Como, por exemplo, o caso de precisar retirar alguma égua do lote por bater em alguma outra. E, principalmente, por qual manejo de alimentação optar. Creep feeding ou lanchonete?
O nascimento..
Mas voltamos a falar do começo, pois sem isso não teremos as próximas fases e nem os próximos desafios. O nascimento, o momento mais esperado, aquela surpresa para avaliar imediatamente o sexo do mais novo integrante do haras. Mas não é só isso, precisamos saber se ele está com os parâmetros que se espera de um potro neonato “normal”.
A égua conseguiu parir sem alterações, ótimo!
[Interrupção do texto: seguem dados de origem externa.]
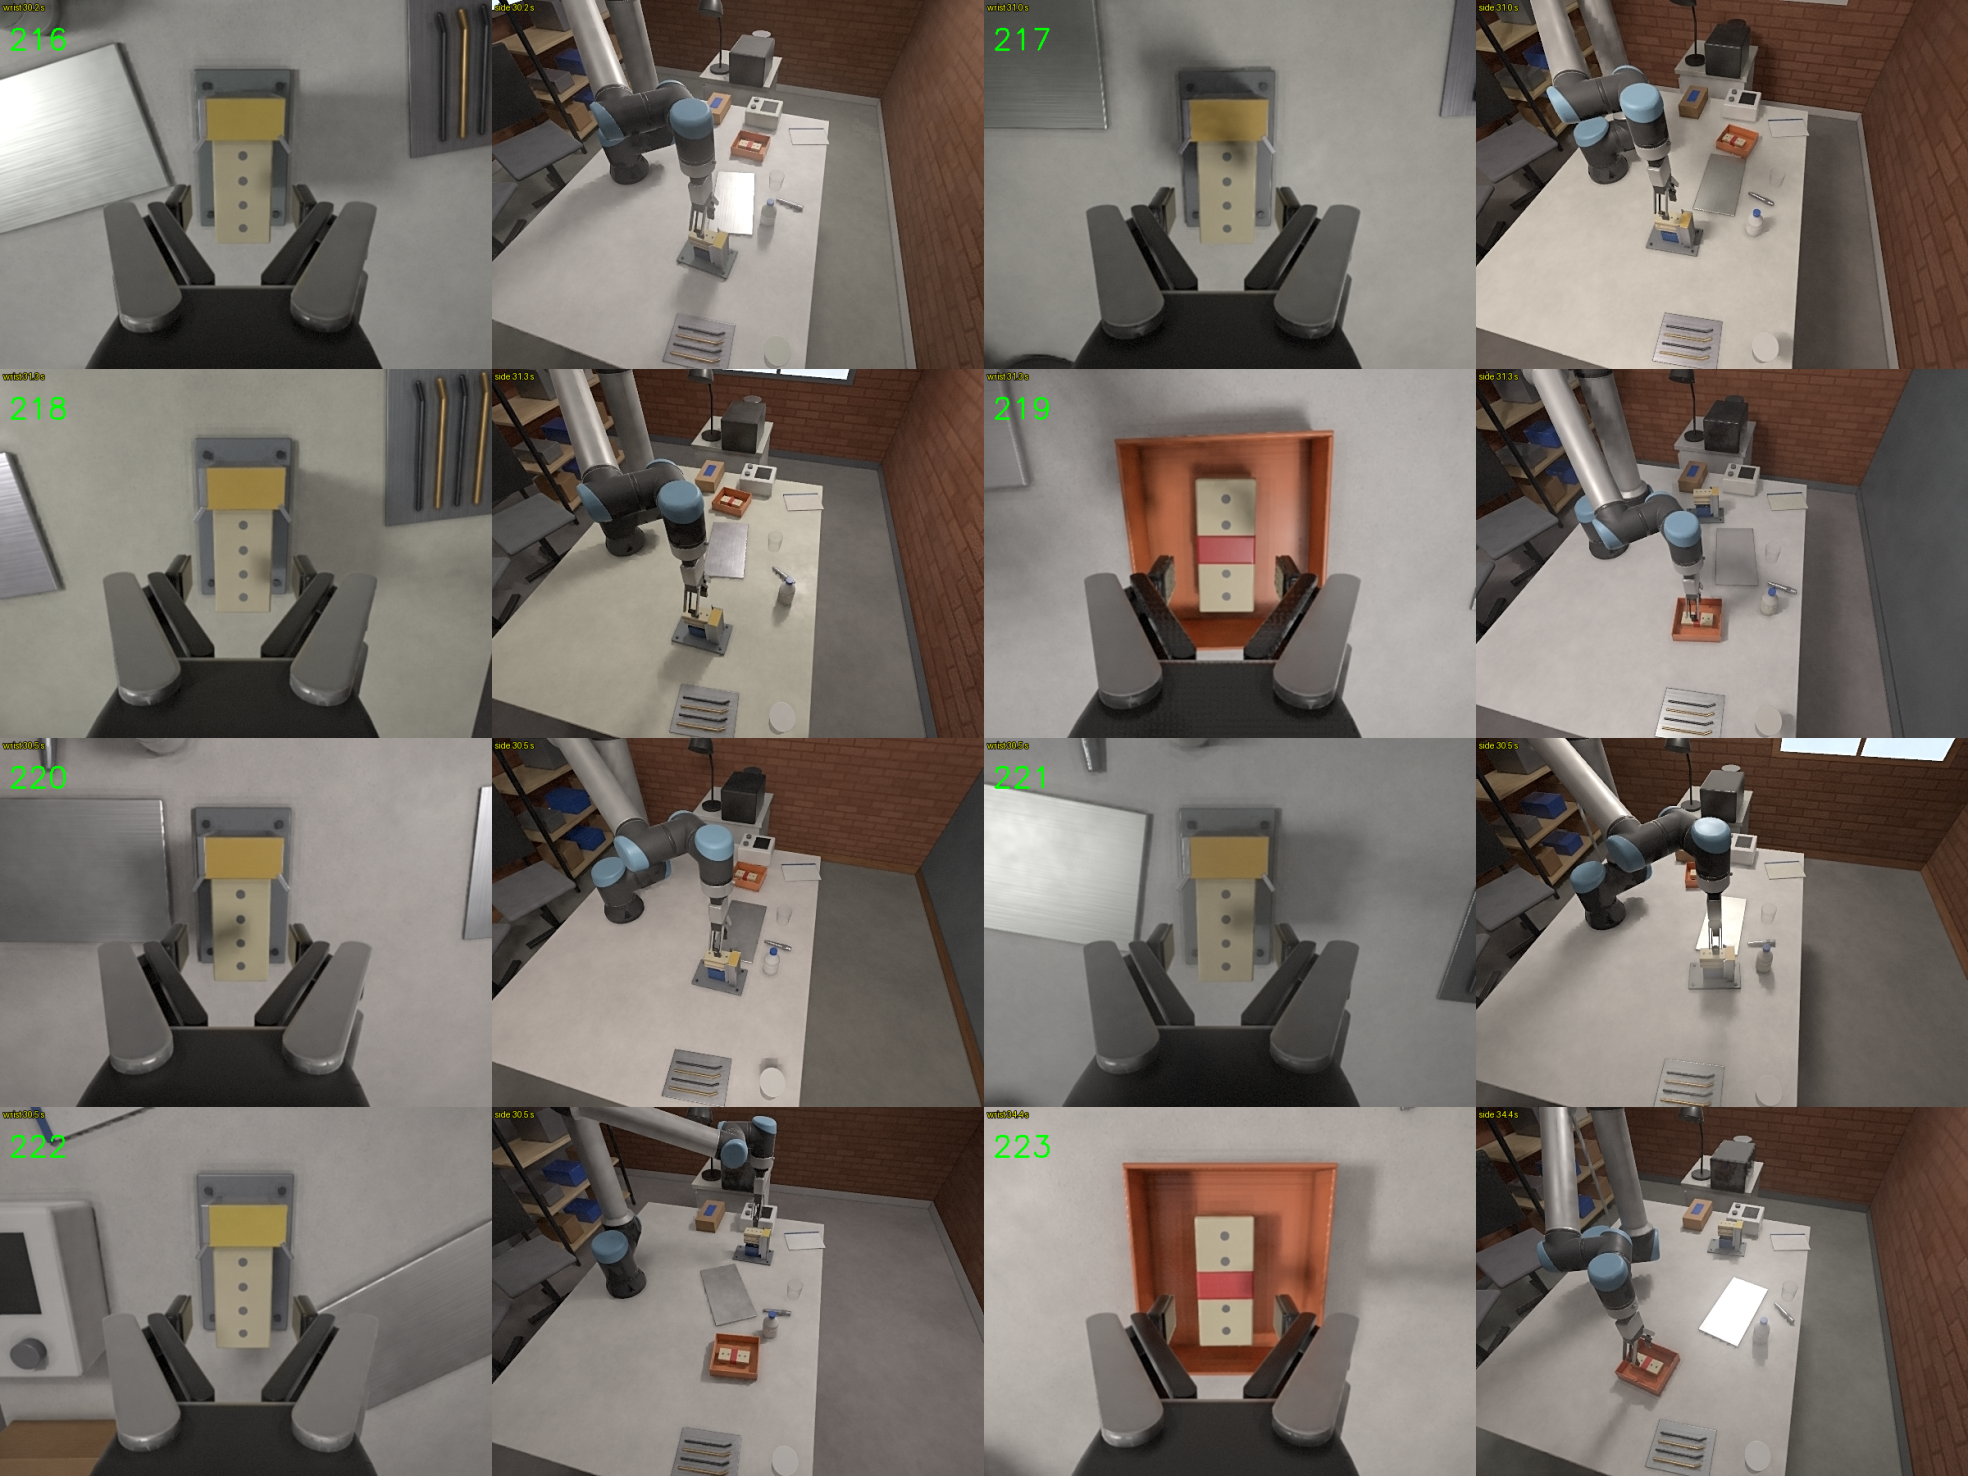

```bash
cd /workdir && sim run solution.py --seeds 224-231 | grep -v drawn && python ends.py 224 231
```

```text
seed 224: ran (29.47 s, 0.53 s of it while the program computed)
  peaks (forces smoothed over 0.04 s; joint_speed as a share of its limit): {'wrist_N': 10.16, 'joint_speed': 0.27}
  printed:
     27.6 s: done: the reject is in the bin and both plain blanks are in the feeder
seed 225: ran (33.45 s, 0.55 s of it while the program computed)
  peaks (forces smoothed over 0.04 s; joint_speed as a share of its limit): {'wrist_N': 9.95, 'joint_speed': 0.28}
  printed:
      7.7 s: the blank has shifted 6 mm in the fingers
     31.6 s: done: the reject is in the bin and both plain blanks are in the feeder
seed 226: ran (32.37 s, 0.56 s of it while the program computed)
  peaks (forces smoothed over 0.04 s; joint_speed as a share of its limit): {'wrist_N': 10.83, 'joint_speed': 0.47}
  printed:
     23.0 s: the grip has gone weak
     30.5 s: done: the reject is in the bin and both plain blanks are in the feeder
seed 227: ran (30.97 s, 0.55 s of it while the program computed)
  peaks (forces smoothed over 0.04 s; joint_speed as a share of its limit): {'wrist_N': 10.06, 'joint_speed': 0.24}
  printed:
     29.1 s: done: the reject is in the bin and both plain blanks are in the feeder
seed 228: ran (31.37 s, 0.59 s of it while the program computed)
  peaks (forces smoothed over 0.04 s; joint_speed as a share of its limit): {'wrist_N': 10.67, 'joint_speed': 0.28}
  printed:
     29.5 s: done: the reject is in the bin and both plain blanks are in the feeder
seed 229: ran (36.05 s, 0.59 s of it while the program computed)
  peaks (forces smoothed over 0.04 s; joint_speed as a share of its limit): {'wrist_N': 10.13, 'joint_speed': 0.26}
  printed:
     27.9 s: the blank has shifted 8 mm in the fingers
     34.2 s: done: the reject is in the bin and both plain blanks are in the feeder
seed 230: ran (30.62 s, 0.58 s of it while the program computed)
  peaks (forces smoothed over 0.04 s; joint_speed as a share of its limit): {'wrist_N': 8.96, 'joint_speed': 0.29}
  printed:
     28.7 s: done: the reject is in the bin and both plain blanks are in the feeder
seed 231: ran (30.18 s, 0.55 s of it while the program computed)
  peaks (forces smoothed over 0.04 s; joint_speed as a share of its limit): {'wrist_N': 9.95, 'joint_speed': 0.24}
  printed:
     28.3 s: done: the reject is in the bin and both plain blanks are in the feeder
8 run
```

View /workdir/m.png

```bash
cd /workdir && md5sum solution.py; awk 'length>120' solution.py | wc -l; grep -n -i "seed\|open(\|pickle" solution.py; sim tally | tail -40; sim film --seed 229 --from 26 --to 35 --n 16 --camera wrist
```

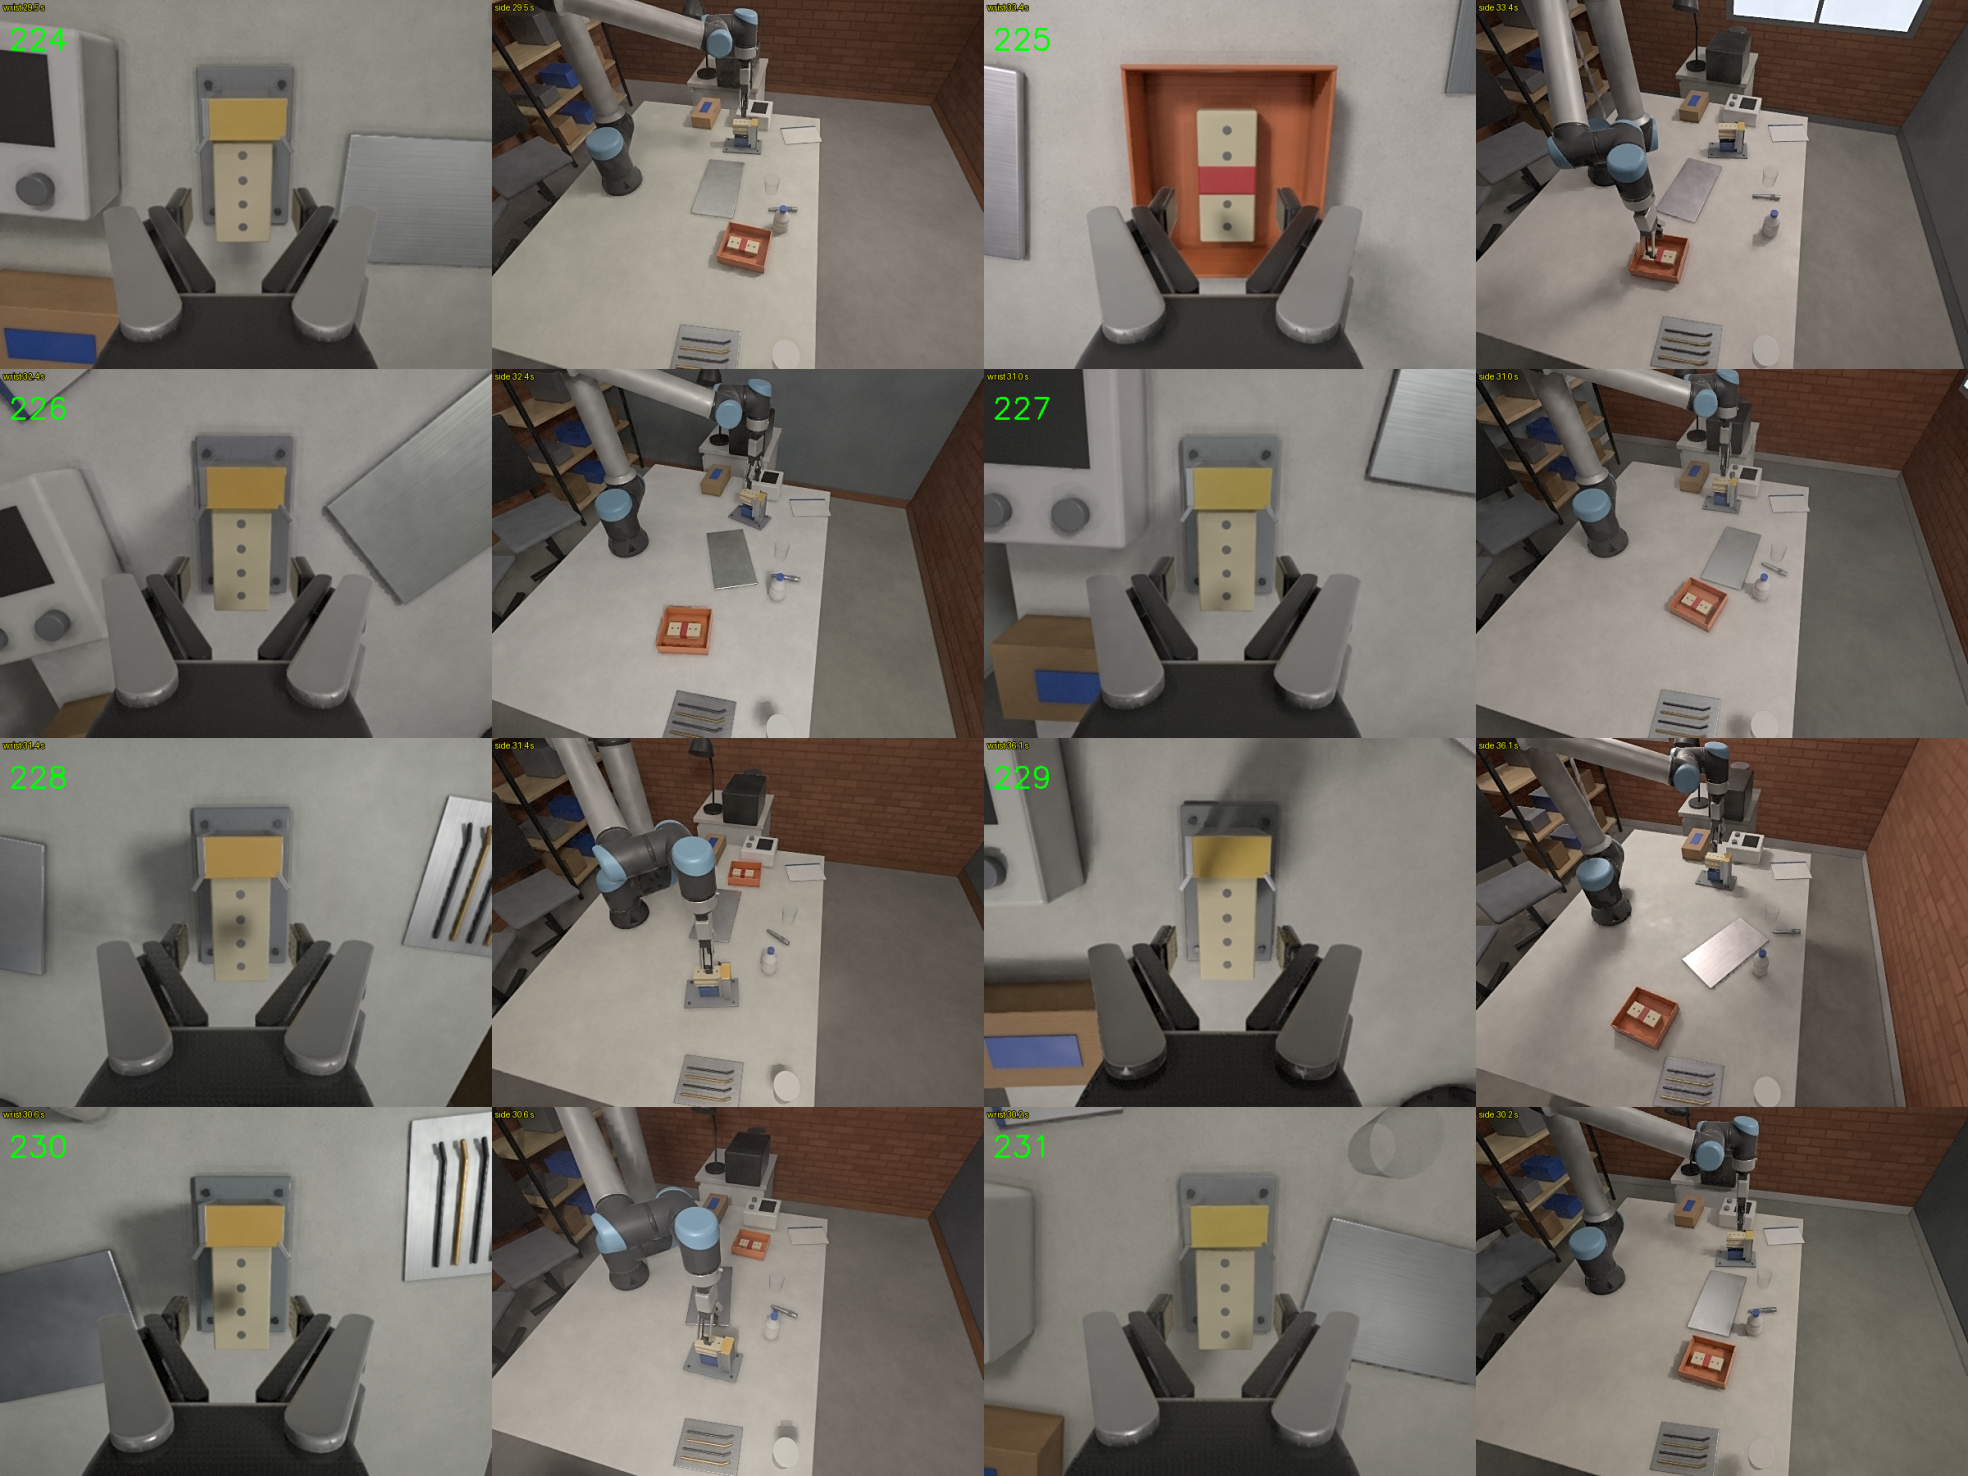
O umbigo foi rompido e o potro começou a vencer o maior desafio da vida dele: respirar por si só. O potro considerado normal com apenas 5 minutos de nascido já está na posição esternal. Além disso, os primeiros reflexos de sucção indicam que está tudo correndo muito bem.
Agora ele tem até uma hora para conseguir ficar em pé. Apoiando mesmo que parecendo não tão firme, mas permanecendo. Se acaso esse tempo começar a estender mais de uma hora após o nascimento, o potro neonato precisa de ajuda para ficar em pé. Sendo assim, a nossa intervenção será necessária, a qual vai dar uma força e apenas apoiá-lo.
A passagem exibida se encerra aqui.